GoogleCodeExporter commented 9 years ago
[deleted comment]
GoogleCodeExporter commented 9 years ago
An alternative approach (which will also be pursued) is to optimize images 
referenced from JavaScript as they are being served, without changing their 
URLs.  We call this "in-place resource optimization" and it's not available in 
mod_pagespeed yet.

Advantages of In-Place Resource Optimization:
  - will work with arbitrary JS and not just this particular pattern
  - will work even if the string in JS is computed (e.g. concatenation)
  - changing strings in JS might break the JS in unexpected ways if the JS does
    subsequent string manipulation

Advantages of mutating URLs:
  - Can inline small URLs as data-URLs
  - Can size to context (albeit this is harder in JS than it is in HTML)
  - Can transcode images types all the way to webp for compatible browsers
  - Can serve with extended cache lifetimes

The in-place strategy will be pursued first.  This approach can only be started 
once we have a JS parser, which we will be pursuing for other reasons.

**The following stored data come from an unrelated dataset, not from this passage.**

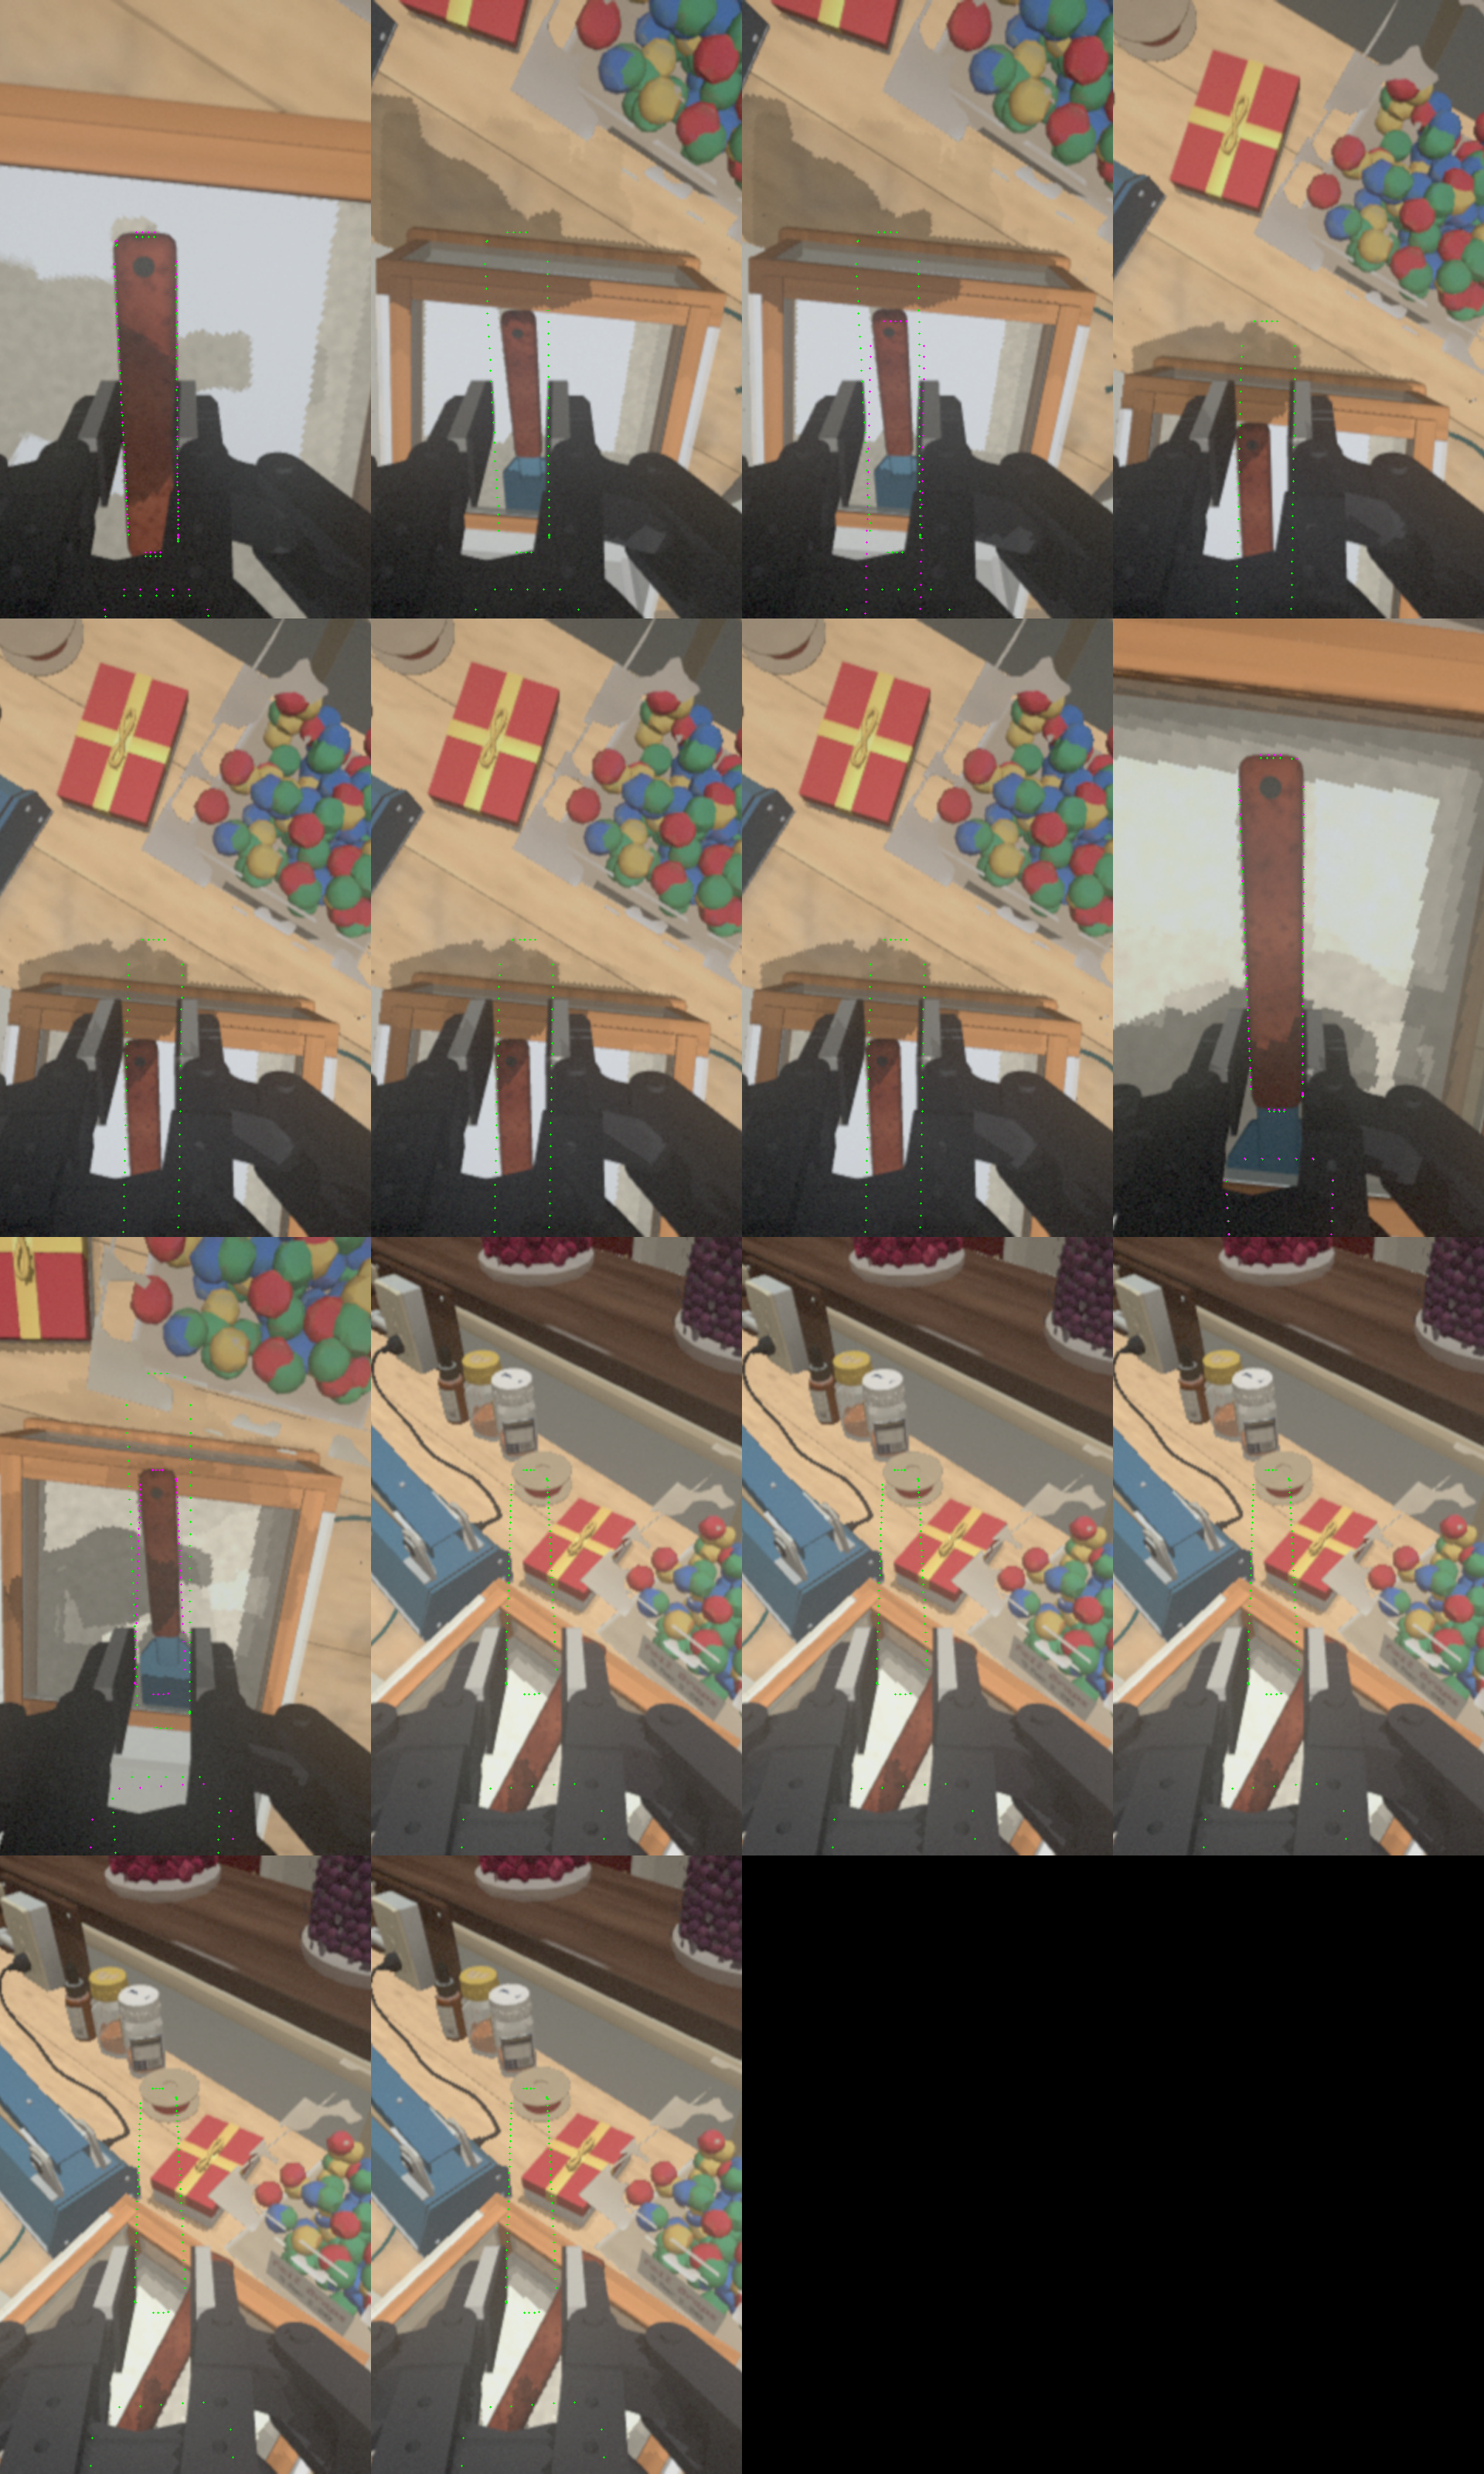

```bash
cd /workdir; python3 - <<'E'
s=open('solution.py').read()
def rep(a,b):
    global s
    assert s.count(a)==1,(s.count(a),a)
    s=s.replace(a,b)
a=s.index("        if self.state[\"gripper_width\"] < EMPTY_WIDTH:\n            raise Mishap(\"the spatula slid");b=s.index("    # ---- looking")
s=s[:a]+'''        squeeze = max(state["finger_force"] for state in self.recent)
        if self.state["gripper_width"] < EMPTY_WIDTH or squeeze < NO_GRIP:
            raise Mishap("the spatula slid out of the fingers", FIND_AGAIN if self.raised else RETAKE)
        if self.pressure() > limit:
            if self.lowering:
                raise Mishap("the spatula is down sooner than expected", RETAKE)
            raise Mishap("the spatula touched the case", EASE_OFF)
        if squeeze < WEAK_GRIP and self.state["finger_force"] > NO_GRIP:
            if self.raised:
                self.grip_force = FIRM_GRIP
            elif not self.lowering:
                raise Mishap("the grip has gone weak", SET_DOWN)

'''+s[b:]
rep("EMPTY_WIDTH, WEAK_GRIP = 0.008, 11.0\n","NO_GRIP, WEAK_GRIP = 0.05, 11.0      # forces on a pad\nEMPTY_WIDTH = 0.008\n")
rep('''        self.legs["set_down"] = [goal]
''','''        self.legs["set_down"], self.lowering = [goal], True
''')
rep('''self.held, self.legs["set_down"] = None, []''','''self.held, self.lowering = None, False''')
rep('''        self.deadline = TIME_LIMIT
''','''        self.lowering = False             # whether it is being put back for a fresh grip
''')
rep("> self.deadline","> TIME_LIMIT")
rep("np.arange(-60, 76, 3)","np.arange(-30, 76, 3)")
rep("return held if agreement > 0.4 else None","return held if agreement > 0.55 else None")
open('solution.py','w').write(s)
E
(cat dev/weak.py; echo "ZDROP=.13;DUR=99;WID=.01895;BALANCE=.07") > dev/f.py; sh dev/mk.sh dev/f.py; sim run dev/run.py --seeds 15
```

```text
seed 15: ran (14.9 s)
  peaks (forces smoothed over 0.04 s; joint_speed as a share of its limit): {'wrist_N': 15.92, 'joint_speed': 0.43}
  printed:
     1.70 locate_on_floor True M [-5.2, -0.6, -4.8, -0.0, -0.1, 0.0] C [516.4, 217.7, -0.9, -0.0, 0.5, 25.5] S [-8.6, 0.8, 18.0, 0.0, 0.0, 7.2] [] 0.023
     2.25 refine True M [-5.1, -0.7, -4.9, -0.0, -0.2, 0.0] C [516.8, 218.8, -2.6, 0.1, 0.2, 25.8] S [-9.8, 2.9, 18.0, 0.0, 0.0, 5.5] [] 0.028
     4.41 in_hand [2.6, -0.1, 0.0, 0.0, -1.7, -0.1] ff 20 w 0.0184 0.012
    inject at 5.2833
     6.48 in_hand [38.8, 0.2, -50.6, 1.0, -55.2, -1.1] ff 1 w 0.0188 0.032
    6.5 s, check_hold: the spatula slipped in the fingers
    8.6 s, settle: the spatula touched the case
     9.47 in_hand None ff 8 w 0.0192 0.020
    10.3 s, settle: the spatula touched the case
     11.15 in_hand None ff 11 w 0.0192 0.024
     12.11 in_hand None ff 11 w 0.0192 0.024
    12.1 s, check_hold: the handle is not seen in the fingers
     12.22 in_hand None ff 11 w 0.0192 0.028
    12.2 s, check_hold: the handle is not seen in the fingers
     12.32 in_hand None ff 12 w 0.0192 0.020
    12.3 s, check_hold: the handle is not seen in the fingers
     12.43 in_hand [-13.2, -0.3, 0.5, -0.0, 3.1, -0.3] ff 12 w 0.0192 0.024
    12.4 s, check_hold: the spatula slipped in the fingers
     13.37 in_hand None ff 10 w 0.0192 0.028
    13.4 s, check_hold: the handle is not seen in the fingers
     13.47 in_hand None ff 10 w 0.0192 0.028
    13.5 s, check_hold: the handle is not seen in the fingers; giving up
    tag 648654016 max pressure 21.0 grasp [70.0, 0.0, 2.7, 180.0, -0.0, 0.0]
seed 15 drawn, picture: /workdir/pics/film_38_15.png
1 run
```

Original comment by jmara...@google.com on 15 Nov 2012 at 6:48

GoogleCodeExporter commented 9 years ago

Original comment by jmara...@google.com on 26 Nov 2012 at 8:27

GoogleCodeExporter commented 9 years ago
Note that for the forseeable future, we expect to handle this as jmarantz 
describes above: permit image optimization in place, without altering the url.  
This won't cache extend the images or resize them to match the context, but 
will optimize the image format.

I'm leaving this bug open as a longer-term project; it will require fairly 
major effort to attack, though, barring some mystical insight that lets us just 
hijack a few JS calls.  That might well be possible using the new JS proxy API 
plus some server-side instrumentation, but only on recent browsers, so the 
likely return is very small.

Original comment by jmaes...@google.com on 11 Dec 2012 at 4:13

GoogleCodeExporter commented 9 years ago

Original comment by jmaes...@google.com on 11 Mar 2013 at 1:34

GoogleCodeExporter commented 9 years ago

Original comment by jmara...@google.com on 2 Apr 2013 at 2:53

GoogleCodeExporter commented 9 years ago
The fix requires turning on in-place resource optimization:
  ModPagespeedInPlaceResourceOptimization on
and it will be in Beta soon (in trunk already)

Original comment by jmara...@google.com on 2 Apr 2013 at 2:54

GoogleCodeExporter commented 9 years ago
Is this optimization available in Google's PageSpeed Service?  
https://developers.google.com/appengine/docs/adminconsole/pagespeed

If not, do you know if it's being worked on?

Original comment by ohl...@gmail.com on 20 Jul 2014 at 6:42

GoogleCodeExporter commented 9 years ago
Optimization for JS- or AJAX-embedded urls is not available in PageSpeed 
Service.  However, In-Place Resource Optimization should be enabled by default 
in PSS, so you should see benefits from image recompression exactly as 
described in Josh's last update to this bug.

Original comment by jmaes...@google.com on 20 Jul 2014 at 8:41

GoogleCodeExporter commented 9 years ago
Great, that's what I was hoping, thanks!